Jeu

franekbalboa

La plume glisse et gratte le papier. Dehors des pneus crissent accompagnant cette course. Des boucles, des courbes, la plume danse sur le parchemin. Des doigts lui offrent sa course. Experts ou amateurs, ils manoeuvrent délicatement cette fragile tige, saignant la feuille de cette encre noire. Le crissement seul brise le silence désormais. L'on entend parfois le souffle de l'écrivain, mais rien d'autre ne vient ternir cette paix sonore. Le moment est apaisant. Au dehors, des sirènes retentissent, brisant cet éphémère silence. L'ampoule d'une vieille lampe s'allume alors. En plus de la plume, l'ombre vient aussi danser. Elles ne se quittent que lorsque la main se lève. La délicatesse de personnage continue, et avec elle l'office de l'écriture. Des mondes se créent par cette manipulation, les mots eux-mêmes se mettent à danser, des dragons, des créatures mythiques, des héros, des aventures à dévorer. Il s'agit du seul monde où nulle limite n'existe, des plus belles aux plus horribles, en passant par les plus anodines, tout prend vie si le magicien des mots en a l'envie.

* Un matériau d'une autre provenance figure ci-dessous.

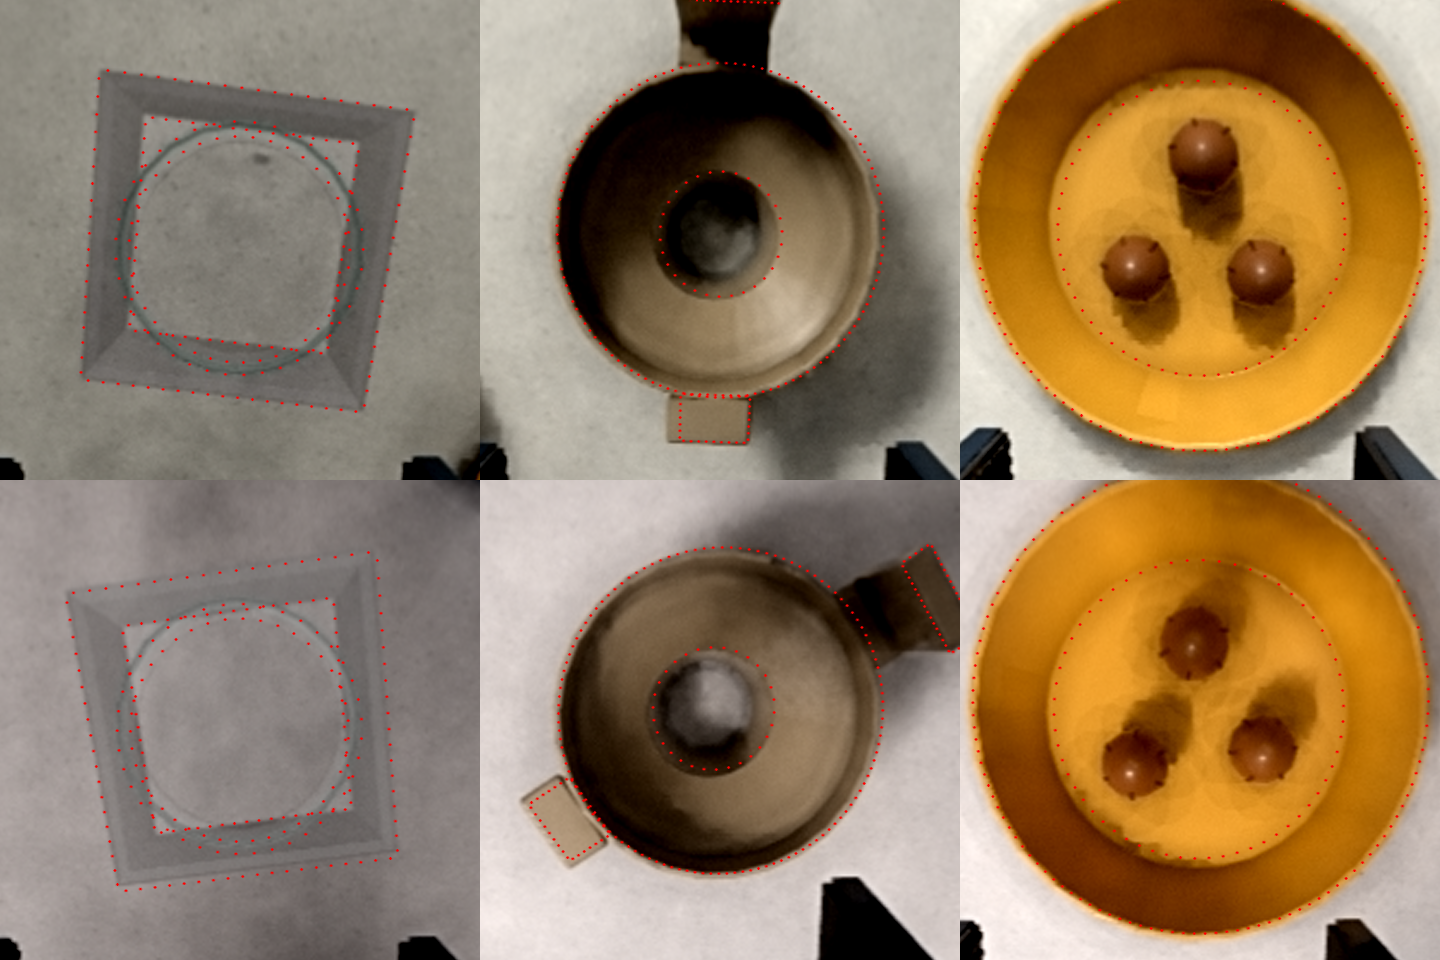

De longues heures, des centaines de lignes, des dizaines de pages, des doigts fatigués et peinant, sales d'encre, mais commandés par un esprit ayant encore moultes idées en tête... Le show continue, la danse de la plume, puis sans prévenir, un bruit sourd d'une tête heurtant un tas de feuilles, une main qui tombe, lâchant la plume, qui s'écrase à son tour sur le sol de la pièce, tachant le revêtement d'encre noire. La fatigue a eu raison de l'auteur, la plume dansera de nouveau demain... À moins que cette danse ne fut la dernière? Au sol, tachée d'encre comme un corps serait tâché de sang, elle attend le réveil, immobile et figée, contrastant avec le show, où elle semblait ne jamais vouloir s'arrêter.